Just out of Reach: The Cost of Help

hand-reaching-out

For many treatment is just out of reach

There seems to be this ongoing idea that mental health services are readily available to all those who need it. This idea is sadly untrue. It shouldn’t be but it is the reality. The damaging effect of this concept is the portrayal of those with mental illness as not really wanting the help. If I had a penny for every time I heard, “Well, if they really needed the help, they could get it.”, I would be rich and then I could easily get the help I needed. Mental health treatment can be costly, even with insurance.

A couple of weeks ago, I decided that I needed to seek help. Now, my husband and I both work making decent money. We aren’t rich, but we just eek into the middle class bracket. I have decent insurance from my husband’s company. So when I called to set up an appointment, I was not expecting the dent in my wallet that came with it. You see with the insurance I have my appointments are not covered until I meet my deductible. Our current deductible is $1,500 per member or $2,500 for the family whichever comes first. For the average American family, that is a huge amount over money with my family being no exception.

So, since I had not yet met my deductible, this means I have to pay out-of-pocket. For my intake appointment alone, it was $125. For every appointment thereafter if will be $68.50. Based on where my deductible is at now, it will take me 4 appointments to reach it. However, by the time we reach that it will be a new year and I will be back at square one. This is just for sessions with the therapist. This does not include common treatment expenses such as:

  • Medications
  • A session with the psychiatrist
  • Childcare
  • Regular bloodwork which, depending on the medication is every 3-6 months
  • Transportation (I have my own car, but not everyone does)

Now, I understand that some of these things fall under a different part of my coverage, but there is still a cost until my deductible is met.  Something also to consider is, not everyone has insurance, they may have a higher deductible, or there may not be a practice that takes their particular insurance. While there may be some who qualify for some kind of medical assistance, I do not because we make too much. We fall into that hole of not making enough to cover it, but too much to get assistance.

This is a shame. It is not that because I don’t qualify for medical assistance. I understand it is for low-income families who need it because of various reasons. However, my going to therapy is not a luxury.  This isn’t like plastic surgery or getting my nails done. This is a medical necessity. I NEED the help. I NEED this medication to function. I NEED the therapy so I can be a productive person.  I often think that the stigma that mental illness is not real is what keeps so many of us from getting the help we need. If treatment for mental illness was accessible as it is perceived to be, more of us would seek it.

Advertisements

The White Flag

whitteflag

It is official.  I am going back to therapy. I will be honest. It has been a long time coming. I have been putting it off for much too long. I let myself fall too far down the rabbit hole. I faked it my best until I couldn’t make it anymore. However, I missed myself. I missed the person I used to be before my bipolar disorder swallowed me whole. No matter how much I fought, it just refused to spit me out.

To be honest, I don’t know why I put it off so long. I think I was really in this strong denial that I was ok without it. I believed that I was the Queen of Coping Skills. What I really was was the Queen of BS. It was a big part why I didn’t go back. I put this amazing image of being able to cope without therapy and MEDs, I didn’t know what to do when it fell apart. I was ashamed. I felt like a sham. It is why I stopped writing. Who was I to help people when I couldn’t get my shit together. Then depression kind of took over like it always does. I gave up. I gave up on myself.

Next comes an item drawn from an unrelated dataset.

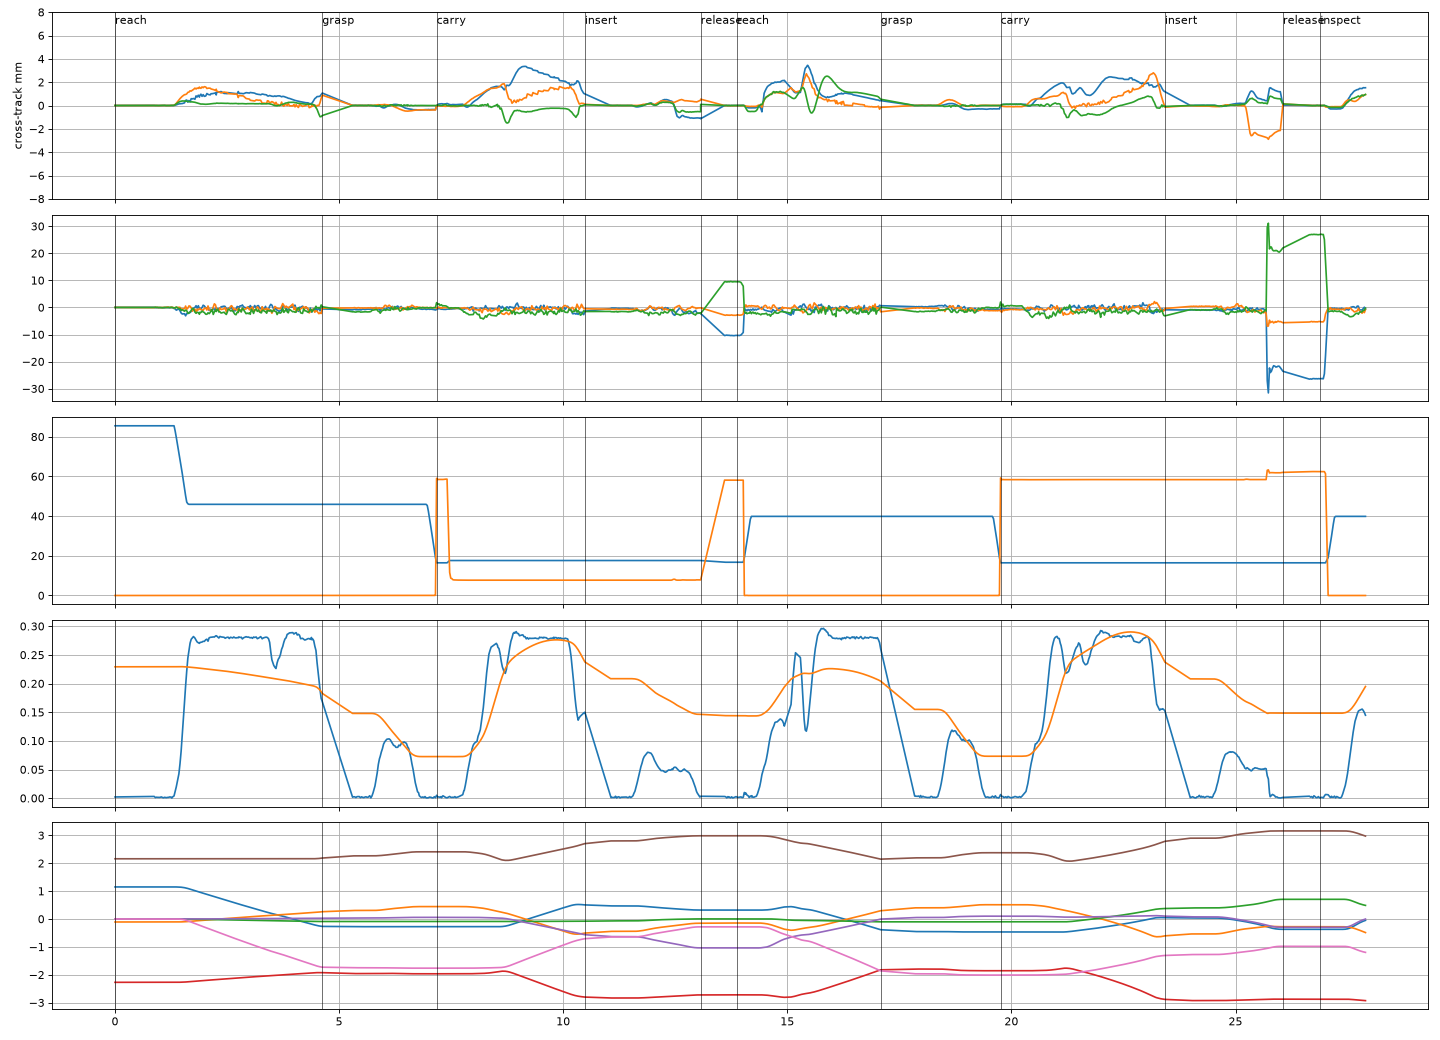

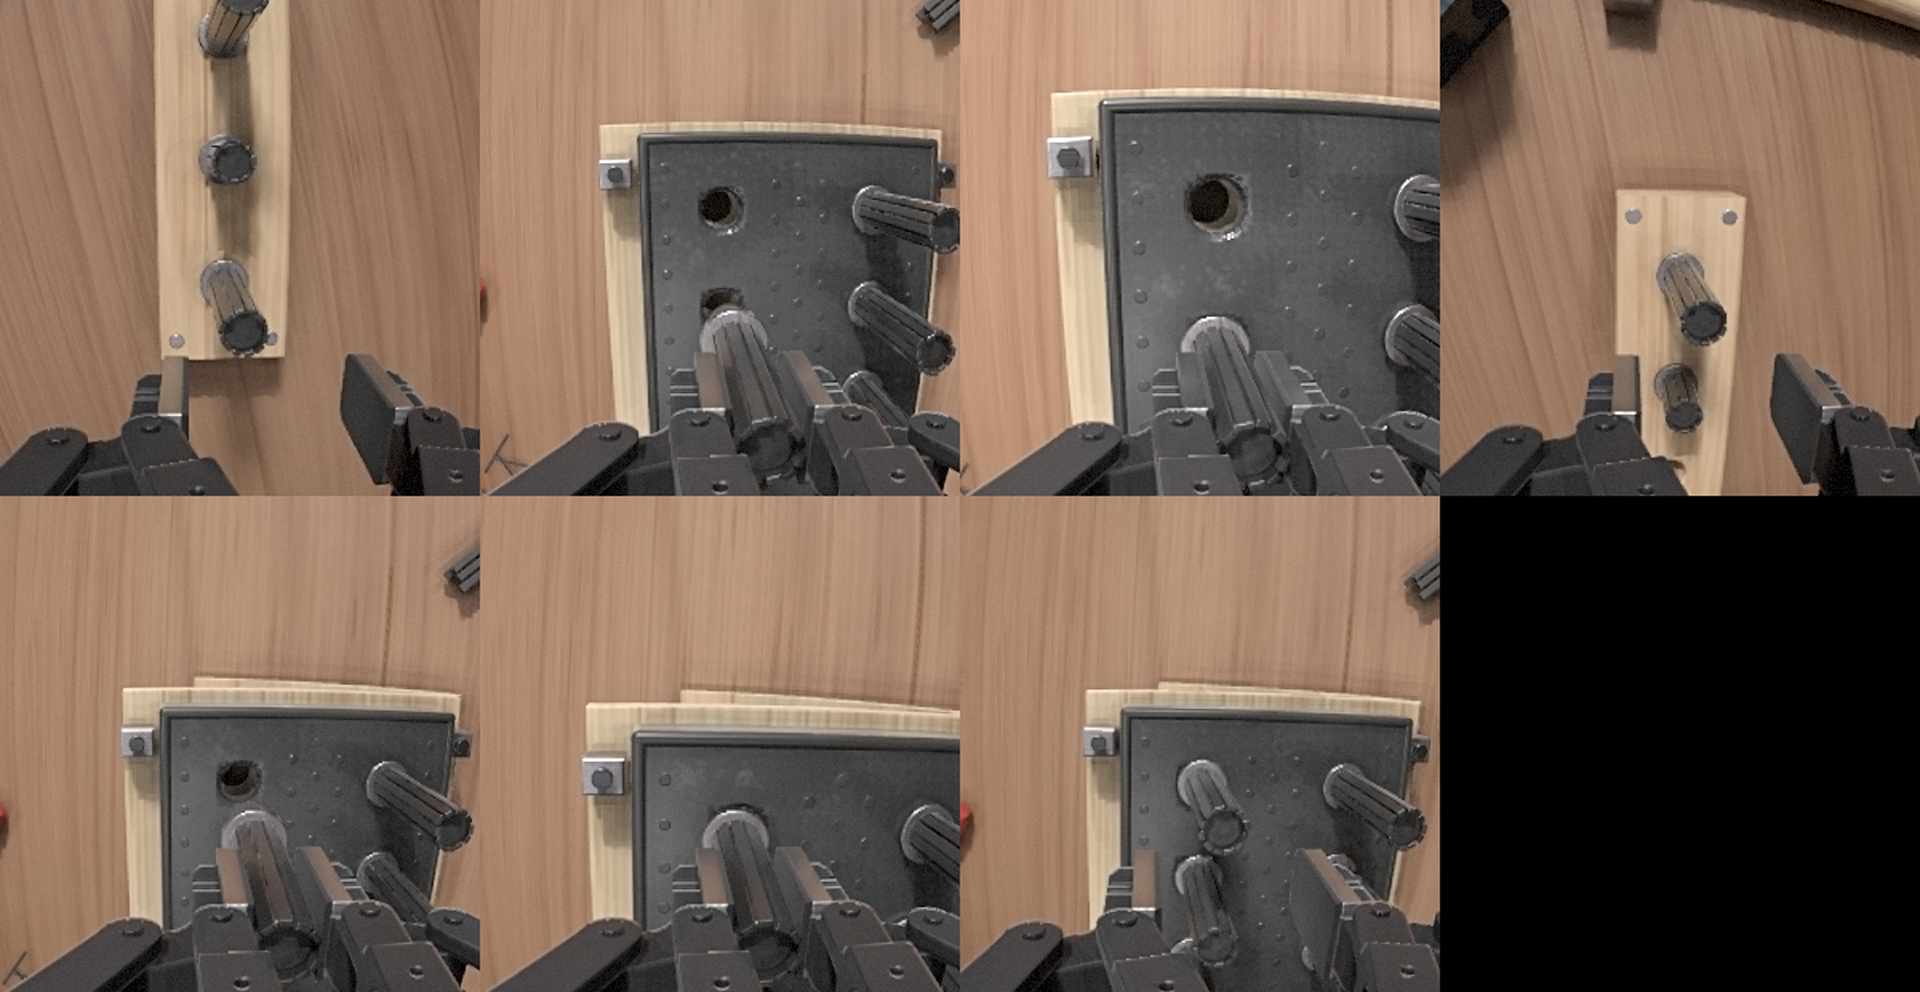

I was overcome with shame. I shouldn’t have been. I have nothing to be ashamed of. I am no less of a person because of what I have. And then absolutely no shame in getting help. It is not a weakness to say you can’t do it on your own anymore. It takes great strength to be brave enough to ask. Therapy has never been easy for me. I dislike speaking of my past. I don’t want to reminisce about certain events in my life.  I need to get them out because they are still chewing at my soul. I feel like a husk floating through day to day. This is not how I imagined my life, nor how I want to be remembered. I want to live not merely survive.

Most of all, I want to be the woman I fought so hard to be. Becoming the person, I am now being came from years of struggles and growing. I am not ready to let her go. I have come to finally love her as she is. I know I am going to continue to grow and change, but I refuse to start over. I am going to do what I can best think of to save her. Therapy is the answer. Medication is my life preserver.

I miss being happy. I miss being able to hear the thoughts in my head. I miss enjoying everything. My children. My husband. Roller Derby. My job. The sun shining on my face. The small things. I miss being able to focus enough to write. I miss the blogging community. Everything. So tomorrow, I go to fight for it back.